Esta impresión de asistir a un relato momentáneo, a una historia esquiva y quizá equivocada, está latente así mismo en el uso de la imagen. En vez de utilizar el paisaje como fuente de emociones, Ríos decide aislarlo con teleobjetivos con un rango mínimo de foco que están siempre a punto de perder su referente, siempre en el límite de lo borroso y de lo ajeno. Rara vez nos deja ver el entorno fuera de la luna de un camión, que con frecuencia aparece empañada, taponada por la lluvia y las condiciones atmosféricas que tampoco dan descanso a los viajeros.

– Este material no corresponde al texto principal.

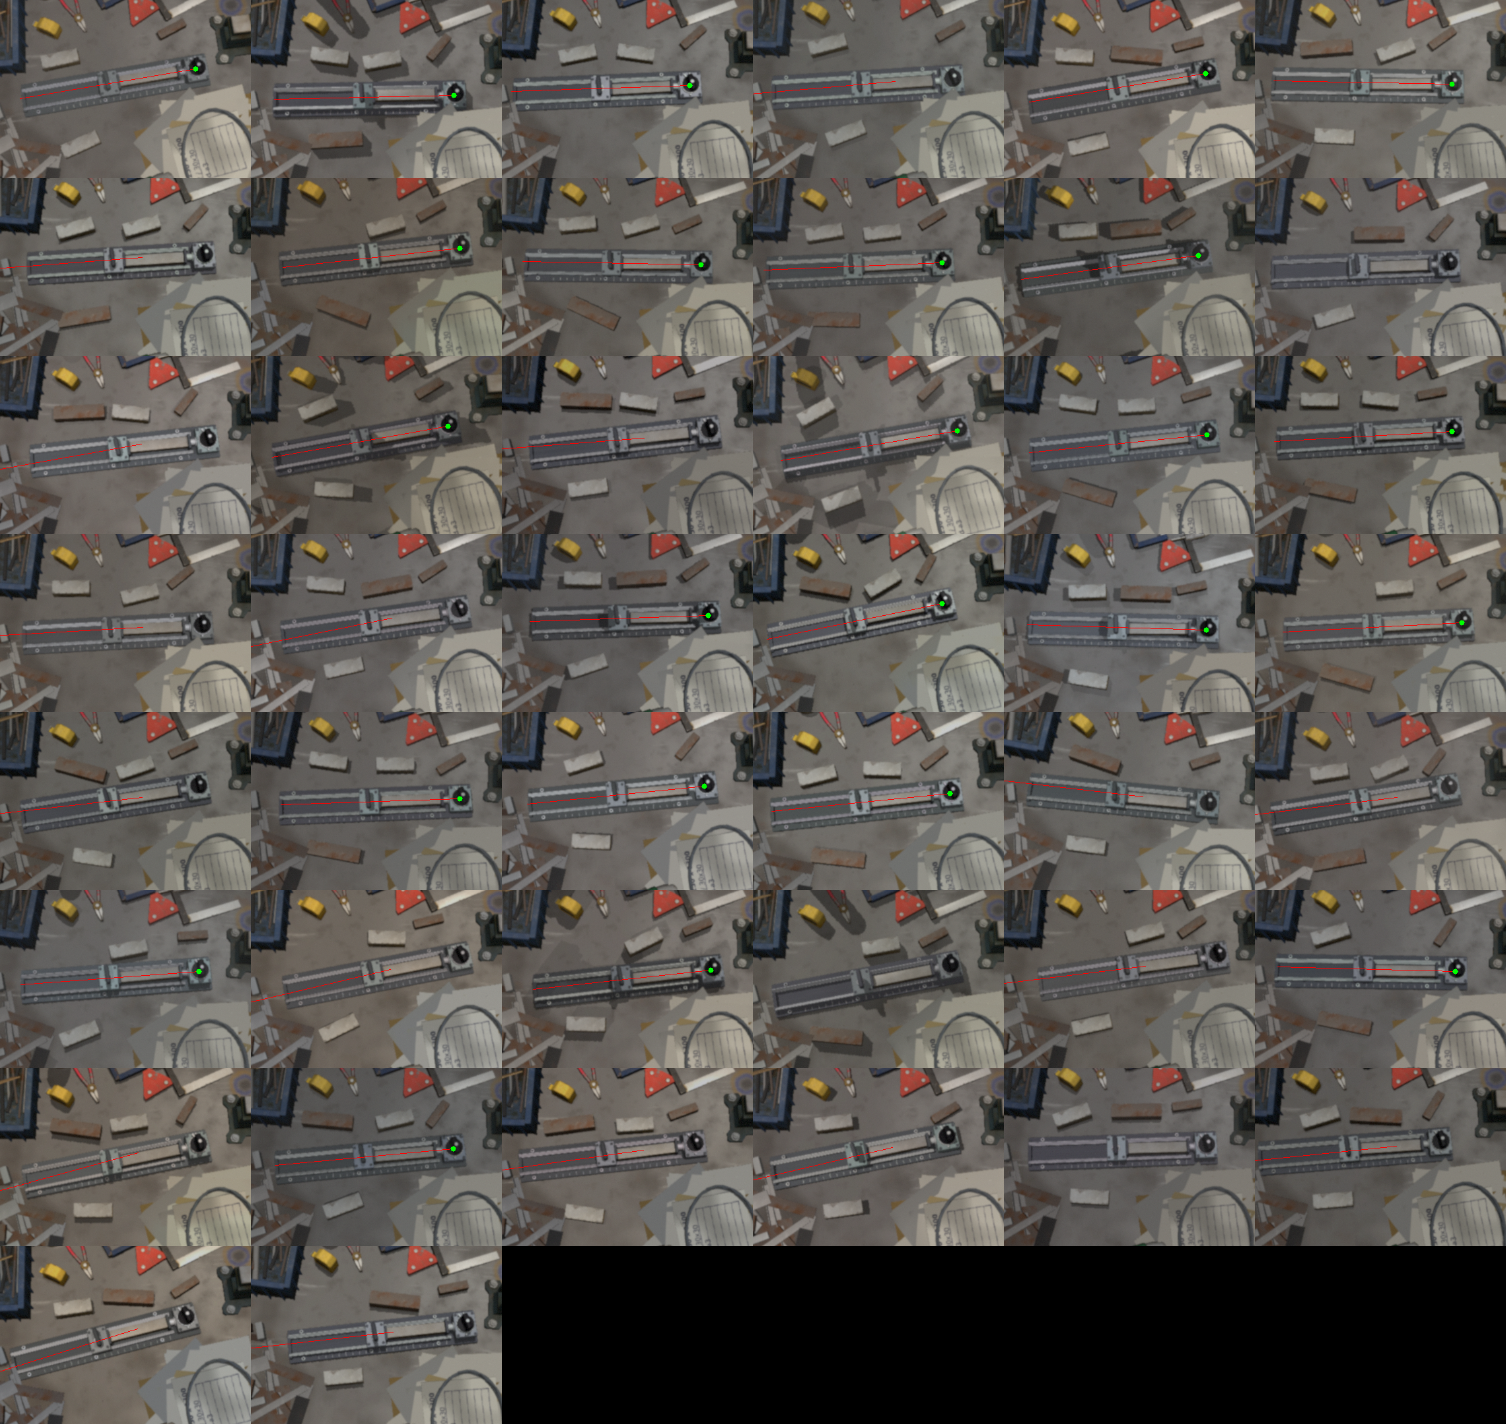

Por todo esto, El hombre del futuro parece llevar la incomunicación a su lenguaje narrativo. Su viaje aleja y no libera. Las carreteras separan a quien las transita. No existe ninguna trascendencia en el impulso al movimiento, o en los desangelados campos de la Patagonia chilena. En esta geografía asfixiante, el único mapa fiable son los rostros y las líneas que marcan sus miradas, los labios sellados, las pieles curtidas, azotadas, enfermizas. Miradas al vacío, al fuera de campo o al pasado. Segundos menos elocuentes de lo que la cámara quisiera, o de lo que su tempo nos pide durante tan largo recorrido. La satisfacción siempre a medias, siempre abrupta o incompleta para todos.

Si en lo fílmico la película se aproxima a The father, es en lo filosófico donde Ríos se compara con Ode to nothing (Oda sa wala, 2019), ya que la tristeza embarga ambas sin dar oportunidad a sus protagonistas. El padre y su hija fraternizan en un cementerio abandonado. Se sinceran en una habitación de hostal. Y se separan en una bifurcación del camino. Uno hacia el último trayecto de su vida. La otra hacia la vida, o hacia el lugar donde espera encontrarla.